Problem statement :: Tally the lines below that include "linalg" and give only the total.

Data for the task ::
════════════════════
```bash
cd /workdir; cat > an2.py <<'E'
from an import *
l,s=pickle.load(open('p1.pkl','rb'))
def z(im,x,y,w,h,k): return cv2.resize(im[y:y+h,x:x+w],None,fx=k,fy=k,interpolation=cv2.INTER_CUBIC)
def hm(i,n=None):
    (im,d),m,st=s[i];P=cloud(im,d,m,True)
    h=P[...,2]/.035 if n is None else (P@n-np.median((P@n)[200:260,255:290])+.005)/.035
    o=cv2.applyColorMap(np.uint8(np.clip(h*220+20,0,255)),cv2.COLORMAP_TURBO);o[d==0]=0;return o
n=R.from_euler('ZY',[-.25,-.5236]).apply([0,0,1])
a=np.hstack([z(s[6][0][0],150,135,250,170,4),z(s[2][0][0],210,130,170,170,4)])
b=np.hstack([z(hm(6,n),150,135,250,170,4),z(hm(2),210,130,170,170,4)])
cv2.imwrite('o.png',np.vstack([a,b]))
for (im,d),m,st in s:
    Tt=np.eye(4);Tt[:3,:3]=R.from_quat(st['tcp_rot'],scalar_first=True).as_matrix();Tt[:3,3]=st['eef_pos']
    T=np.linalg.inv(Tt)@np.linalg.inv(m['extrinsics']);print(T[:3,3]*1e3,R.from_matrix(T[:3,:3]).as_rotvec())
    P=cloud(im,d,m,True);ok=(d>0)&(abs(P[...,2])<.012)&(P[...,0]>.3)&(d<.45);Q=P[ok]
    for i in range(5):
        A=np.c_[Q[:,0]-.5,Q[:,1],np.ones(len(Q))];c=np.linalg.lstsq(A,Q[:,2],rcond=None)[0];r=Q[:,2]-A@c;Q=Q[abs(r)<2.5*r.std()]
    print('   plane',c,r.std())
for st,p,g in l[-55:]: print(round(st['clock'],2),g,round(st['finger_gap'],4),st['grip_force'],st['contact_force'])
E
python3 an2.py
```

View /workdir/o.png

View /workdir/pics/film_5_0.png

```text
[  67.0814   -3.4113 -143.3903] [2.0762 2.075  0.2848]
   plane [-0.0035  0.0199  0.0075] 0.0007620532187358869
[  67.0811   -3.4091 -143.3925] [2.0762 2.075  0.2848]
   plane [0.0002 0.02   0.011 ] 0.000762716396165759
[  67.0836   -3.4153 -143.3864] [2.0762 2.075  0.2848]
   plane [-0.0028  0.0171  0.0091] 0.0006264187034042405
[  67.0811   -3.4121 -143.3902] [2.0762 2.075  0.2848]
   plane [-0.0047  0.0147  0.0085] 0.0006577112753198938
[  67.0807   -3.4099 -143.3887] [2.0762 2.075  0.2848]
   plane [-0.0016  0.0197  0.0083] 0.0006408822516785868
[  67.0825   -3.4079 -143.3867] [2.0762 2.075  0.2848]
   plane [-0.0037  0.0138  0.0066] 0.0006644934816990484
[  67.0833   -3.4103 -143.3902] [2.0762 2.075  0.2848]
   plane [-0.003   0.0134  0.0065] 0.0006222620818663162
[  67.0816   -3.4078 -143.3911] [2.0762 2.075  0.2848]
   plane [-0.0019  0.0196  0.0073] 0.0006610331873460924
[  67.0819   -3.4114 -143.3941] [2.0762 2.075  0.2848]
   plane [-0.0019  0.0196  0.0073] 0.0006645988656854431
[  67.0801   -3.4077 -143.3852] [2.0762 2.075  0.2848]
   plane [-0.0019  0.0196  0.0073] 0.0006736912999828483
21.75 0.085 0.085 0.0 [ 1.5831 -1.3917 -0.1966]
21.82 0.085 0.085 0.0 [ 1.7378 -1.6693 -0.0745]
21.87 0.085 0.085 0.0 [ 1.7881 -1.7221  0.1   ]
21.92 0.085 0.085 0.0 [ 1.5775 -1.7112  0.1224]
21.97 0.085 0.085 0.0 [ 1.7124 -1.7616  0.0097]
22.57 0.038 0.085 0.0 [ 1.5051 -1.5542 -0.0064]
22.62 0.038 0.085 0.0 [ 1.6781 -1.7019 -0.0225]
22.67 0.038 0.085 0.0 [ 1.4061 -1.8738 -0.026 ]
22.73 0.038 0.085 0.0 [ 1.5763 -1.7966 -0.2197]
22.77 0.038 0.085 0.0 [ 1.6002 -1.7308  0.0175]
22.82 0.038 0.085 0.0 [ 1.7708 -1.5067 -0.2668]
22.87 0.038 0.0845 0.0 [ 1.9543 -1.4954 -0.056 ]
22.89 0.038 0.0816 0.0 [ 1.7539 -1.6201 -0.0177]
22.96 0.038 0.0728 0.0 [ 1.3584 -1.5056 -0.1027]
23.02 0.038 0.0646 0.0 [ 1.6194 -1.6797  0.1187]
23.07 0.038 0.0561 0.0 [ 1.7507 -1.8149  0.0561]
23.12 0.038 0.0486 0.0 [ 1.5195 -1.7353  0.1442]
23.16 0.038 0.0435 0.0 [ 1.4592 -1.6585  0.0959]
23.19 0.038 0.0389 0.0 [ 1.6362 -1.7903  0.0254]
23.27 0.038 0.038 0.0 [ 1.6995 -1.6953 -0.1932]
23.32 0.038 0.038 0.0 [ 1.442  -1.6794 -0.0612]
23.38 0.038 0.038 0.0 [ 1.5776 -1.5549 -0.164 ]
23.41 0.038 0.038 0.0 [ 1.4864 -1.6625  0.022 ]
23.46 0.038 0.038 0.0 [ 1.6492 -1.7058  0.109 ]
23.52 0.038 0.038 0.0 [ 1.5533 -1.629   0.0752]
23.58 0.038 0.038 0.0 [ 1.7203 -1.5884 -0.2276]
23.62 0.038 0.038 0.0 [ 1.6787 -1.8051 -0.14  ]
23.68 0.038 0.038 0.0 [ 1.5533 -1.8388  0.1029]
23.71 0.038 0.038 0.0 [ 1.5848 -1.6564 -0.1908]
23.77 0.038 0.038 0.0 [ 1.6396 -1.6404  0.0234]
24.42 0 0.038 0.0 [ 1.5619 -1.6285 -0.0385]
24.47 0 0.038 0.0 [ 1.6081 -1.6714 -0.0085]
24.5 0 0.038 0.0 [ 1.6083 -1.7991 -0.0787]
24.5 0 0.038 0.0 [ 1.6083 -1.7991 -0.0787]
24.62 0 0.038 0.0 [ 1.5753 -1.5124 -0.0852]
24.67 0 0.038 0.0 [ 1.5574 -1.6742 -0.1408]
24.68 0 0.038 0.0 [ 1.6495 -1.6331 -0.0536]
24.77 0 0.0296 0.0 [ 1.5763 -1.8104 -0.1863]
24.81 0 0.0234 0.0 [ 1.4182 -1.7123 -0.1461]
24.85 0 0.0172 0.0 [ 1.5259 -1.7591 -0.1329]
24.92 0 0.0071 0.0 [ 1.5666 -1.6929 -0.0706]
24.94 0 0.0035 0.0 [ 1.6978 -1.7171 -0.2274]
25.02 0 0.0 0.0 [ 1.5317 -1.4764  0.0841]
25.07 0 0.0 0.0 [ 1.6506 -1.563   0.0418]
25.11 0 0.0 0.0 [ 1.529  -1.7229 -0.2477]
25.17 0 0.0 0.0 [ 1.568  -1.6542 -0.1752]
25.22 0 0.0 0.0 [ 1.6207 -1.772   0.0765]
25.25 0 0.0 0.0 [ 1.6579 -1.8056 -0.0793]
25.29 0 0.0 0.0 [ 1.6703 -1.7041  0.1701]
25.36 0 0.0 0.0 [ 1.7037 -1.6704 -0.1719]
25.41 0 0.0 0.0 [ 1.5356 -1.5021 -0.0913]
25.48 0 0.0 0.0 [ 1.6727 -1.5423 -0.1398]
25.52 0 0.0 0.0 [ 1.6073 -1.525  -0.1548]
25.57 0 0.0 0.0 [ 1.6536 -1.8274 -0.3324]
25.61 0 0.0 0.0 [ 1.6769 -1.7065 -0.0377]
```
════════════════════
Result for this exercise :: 2